Hamilton: Press making 'too much' of Turkish GP radio messages

©Mercedes

Lewis Hamilton has rubbished rumors that he is furious with his Mercedes crew for its strategy call in the Turkish Grand Prix, insisting the press is making "too much" of his tense radio messages with his team.

Hamilton and Mercedes' strategy engineers were at odds with when the Briton needed to box for a fresh set of intermediates tyres in the final part of Sunday's race.

The seven-time world champion initially overruled the team's call to bring him in, but he eventually undertook a belated pit stop that dropped him two positions in the running order and left him P5 at the checkered flag, or three spots behind his title rival Max Verstappen.

After his pitstop, a frustrated Hamilton fired off several angry messages at race engineer Peter Bonnington, questioning the timing of the stop, although after the race he appeared to bring himself in line with the Brackley squad's strategy call.

On Monday, Hamilton took to Instagram to set the record straight regarding the tone of his communication with his team on Sunday.

©Mercedes

"Good morning world! I've seen some of the press this morning which has made a bit too much of the incident in yesterday's race of when to pit," Hamilton wrote.

"It isn't true to say I'm furious with my team.
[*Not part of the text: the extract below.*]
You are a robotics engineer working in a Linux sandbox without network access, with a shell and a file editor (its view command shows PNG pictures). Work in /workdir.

"As a team we work hard to build the best strategy possible but as the race progresses you have to make split decisions there are so many factors constantly changing.

"Yesterday we took the risk to stay out hoping it would dry, it didn't. I wanted to risk it and go to the end but it was my call to stay out and it didn't work.

"In the end we did pit and it was the safest thing to do.

"We live and we learn. We win and we lose as a team. Don't ever expect me to be all polite and calm on the radio when I'm racing, we are all very passionate and in the heat of the moment that passion can come out, as it does for all drivers.

"My heart and spirit are out there on the track, it's the fire in me that's got me this far but any angst is quickly forgotten and we talked it through, already looking ahead to the next race.

"Today's another day to rise as a team. Still we rise."

After Sunday's race, Mercedes team boss also addressed Hamilton's unusually stressed communication, and made clear that he had "no problem at all with tough conversations on the radio".

"Obviously we wouldn’t speak like this to Lewis, because he’s driving a car at 320 km/h," Wolff said. "But that’s all OK, absolutely. We are totally aligned, we’ve been in this together eight years.

"We have thick enough skin to understand that a driver in the car is frustrated about the situation, that he will understand afterwards."

"I think we just need to work on the communication to trust each other, and in a way be able to describe what we are aiming for."

Ahead of next week's US Grand prix at the Circuit of the Americas in Austin, Hamilton trails Verstappen by six points in the Drivers' standings while Mercedes increased its lead over Red Bull in the Constructors' championship by 36 points.